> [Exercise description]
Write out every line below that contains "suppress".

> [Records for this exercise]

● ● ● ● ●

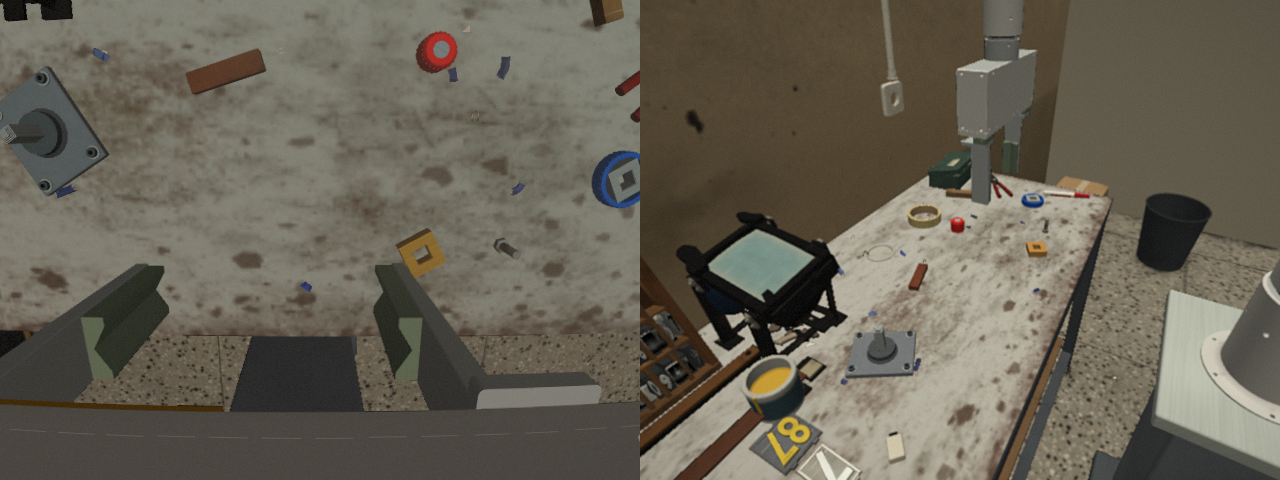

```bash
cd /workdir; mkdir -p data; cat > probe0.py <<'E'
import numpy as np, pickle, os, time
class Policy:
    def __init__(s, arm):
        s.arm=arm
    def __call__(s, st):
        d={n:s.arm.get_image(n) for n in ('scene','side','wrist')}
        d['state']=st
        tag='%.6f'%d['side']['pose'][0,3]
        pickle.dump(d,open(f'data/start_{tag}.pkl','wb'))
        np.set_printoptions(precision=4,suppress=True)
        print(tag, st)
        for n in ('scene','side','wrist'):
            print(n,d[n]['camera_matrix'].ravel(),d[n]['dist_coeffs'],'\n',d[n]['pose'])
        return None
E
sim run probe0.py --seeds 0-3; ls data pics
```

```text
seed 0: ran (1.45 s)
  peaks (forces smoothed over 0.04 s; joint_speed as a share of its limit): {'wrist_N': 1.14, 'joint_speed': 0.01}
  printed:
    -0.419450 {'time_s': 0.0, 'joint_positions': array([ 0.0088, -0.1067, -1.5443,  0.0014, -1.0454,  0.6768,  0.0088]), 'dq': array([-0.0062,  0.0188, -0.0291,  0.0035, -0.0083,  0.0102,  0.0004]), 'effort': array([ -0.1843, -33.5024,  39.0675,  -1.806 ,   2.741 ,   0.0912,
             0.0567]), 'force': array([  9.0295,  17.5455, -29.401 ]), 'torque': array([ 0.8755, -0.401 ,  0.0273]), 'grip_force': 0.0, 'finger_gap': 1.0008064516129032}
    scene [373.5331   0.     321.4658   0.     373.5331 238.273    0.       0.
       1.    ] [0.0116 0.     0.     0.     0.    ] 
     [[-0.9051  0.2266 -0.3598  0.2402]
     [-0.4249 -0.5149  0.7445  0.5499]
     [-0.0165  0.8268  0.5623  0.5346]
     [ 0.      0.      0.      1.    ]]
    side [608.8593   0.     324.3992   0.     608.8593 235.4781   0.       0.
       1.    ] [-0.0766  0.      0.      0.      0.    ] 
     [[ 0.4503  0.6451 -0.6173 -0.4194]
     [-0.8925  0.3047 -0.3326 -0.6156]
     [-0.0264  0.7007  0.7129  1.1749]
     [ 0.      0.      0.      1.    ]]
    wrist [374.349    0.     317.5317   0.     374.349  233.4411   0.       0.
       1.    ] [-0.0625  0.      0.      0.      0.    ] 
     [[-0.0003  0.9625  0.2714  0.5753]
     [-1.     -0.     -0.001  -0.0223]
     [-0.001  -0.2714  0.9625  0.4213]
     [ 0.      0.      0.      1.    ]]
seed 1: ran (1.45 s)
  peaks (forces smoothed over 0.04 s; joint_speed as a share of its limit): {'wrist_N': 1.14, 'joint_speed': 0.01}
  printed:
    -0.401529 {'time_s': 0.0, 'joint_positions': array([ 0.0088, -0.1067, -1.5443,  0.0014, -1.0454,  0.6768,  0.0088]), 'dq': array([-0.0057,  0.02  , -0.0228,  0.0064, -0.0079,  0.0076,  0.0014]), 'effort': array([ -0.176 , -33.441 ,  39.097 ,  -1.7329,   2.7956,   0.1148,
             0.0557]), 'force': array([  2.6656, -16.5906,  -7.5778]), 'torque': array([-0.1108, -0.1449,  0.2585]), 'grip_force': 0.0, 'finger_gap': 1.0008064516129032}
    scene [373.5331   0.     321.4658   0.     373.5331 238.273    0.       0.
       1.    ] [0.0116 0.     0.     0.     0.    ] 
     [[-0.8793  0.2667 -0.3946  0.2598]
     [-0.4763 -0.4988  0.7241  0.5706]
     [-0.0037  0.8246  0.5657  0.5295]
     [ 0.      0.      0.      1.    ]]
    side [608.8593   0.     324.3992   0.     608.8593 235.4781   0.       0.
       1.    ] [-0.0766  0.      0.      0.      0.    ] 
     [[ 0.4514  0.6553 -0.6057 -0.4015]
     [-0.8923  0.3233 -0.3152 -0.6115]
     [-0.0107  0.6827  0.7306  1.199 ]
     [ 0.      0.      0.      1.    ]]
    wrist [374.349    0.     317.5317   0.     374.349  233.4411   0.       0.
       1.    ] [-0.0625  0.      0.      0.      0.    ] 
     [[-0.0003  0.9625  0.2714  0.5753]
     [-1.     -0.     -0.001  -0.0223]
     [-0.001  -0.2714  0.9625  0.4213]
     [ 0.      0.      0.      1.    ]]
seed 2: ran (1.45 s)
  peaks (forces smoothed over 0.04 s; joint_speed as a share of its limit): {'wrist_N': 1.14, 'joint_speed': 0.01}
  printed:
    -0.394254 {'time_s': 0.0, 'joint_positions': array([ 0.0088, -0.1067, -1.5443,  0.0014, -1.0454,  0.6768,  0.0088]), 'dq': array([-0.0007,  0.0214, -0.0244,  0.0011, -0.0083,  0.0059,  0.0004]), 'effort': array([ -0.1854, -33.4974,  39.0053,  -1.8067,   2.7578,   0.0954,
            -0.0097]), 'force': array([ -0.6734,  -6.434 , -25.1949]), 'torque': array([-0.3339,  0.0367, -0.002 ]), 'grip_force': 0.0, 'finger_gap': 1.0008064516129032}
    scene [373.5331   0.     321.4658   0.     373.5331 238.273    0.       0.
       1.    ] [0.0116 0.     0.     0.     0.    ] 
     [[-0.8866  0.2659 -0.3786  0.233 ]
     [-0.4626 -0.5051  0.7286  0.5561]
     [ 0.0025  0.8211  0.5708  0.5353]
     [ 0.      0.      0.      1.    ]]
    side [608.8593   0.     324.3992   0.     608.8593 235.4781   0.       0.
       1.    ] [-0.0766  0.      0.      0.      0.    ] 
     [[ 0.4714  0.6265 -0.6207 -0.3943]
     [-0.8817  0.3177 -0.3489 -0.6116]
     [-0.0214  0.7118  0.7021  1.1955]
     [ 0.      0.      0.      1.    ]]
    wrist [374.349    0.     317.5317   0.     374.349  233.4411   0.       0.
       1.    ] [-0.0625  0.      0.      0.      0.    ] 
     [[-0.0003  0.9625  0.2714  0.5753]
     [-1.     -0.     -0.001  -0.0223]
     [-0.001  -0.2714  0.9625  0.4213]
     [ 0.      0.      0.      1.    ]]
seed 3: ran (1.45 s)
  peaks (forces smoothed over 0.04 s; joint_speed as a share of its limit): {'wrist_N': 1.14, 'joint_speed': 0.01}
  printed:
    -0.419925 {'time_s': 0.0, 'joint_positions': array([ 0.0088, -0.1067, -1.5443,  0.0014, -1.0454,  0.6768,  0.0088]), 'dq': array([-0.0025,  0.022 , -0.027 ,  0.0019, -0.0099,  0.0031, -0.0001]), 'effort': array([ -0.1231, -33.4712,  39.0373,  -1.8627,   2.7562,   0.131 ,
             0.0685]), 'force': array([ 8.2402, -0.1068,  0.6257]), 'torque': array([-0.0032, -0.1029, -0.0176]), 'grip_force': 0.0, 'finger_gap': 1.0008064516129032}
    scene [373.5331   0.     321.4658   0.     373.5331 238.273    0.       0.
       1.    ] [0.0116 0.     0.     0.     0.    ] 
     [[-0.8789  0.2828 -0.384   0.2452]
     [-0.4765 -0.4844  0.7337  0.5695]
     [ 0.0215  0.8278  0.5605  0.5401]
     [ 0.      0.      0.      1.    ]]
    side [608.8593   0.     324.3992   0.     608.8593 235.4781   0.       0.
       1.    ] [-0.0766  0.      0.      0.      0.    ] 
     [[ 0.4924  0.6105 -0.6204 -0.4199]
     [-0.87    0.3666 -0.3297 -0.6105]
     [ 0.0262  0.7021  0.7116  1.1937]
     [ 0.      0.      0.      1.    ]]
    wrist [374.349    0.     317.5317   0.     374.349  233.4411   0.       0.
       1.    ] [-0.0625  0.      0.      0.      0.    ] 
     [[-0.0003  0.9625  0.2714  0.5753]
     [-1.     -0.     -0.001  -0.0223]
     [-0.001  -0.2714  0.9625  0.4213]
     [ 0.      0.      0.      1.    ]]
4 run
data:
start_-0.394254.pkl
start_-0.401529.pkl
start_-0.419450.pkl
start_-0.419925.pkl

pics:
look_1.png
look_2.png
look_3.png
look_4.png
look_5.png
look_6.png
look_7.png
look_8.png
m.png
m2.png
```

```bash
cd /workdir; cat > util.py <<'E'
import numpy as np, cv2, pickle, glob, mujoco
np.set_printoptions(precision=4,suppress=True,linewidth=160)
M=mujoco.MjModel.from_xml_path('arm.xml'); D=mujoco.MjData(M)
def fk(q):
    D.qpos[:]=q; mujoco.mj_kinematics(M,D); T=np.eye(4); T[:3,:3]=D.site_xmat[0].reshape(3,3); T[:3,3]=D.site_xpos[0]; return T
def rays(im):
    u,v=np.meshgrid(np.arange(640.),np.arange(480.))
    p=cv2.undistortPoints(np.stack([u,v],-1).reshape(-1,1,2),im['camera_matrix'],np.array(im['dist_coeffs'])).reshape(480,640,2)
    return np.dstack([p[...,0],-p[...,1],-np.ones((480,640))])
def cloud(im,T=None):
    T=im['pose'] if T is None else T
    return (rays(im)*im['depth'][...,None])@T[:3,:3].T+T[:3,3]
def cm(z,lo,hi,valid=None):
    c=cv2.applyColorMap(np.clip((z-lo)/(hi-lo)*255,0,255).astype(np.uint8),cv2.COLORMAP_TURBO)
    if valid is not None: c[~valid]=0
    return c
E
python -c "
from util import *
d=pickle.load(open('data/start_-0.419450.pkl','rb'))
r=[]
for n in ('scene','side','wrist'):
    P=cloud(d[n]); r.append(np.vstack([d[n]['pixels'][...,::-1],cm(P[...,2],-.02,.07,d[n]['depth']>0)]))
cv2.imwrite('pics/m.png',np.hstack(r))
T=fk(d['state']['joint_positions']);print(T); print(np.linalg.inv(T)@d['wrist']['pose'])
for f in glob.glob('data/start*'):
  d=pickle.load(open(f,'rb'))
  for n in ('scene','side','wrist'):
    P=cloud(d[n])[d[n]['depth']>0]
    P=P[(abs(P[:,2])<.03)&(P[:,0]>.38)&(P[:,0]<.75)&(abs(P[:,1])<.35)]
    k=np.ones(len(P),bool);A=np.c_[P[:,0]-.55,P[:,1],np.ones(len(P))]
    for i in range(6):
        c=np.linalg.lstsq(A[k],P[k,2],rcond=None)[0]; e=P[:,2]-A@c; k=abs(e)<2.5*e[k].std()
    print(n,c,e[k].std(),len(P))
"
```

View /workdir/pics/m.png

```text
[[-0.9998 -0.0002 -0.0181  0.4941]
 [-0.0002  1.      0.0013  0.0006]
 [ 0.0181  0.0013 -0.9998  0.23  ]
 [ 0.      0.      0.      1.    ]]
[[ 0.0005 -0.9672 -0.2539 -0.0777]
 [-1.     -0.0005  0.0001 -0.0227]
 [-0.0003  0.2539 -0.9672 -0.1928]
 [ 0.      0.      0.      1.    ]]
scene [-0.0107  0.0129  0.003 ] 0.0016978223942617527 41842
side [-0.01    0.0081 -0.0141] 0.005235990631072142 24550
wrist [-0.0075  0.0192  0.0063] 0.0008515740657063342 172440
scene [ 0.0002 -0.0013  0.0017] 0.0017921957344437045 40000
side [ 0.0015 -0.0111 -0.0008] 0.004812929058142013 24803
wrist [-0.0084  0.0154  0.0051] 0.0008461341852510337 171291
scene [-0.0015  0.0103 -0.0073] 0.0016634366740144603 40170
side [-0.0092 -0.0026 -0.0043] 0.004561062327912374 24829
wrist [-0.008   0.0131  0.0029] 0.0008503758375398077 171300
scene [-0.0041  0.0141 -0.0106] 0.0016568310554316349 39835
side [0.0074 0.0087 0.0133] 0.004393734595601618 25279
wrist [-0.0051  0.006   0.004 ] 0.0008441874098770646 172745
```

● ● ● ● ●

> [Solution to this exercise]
        np.set_printoptions(precision=4,suppress=True)
np.set_printoptions(precision=4,suppress=True,linewidth=160)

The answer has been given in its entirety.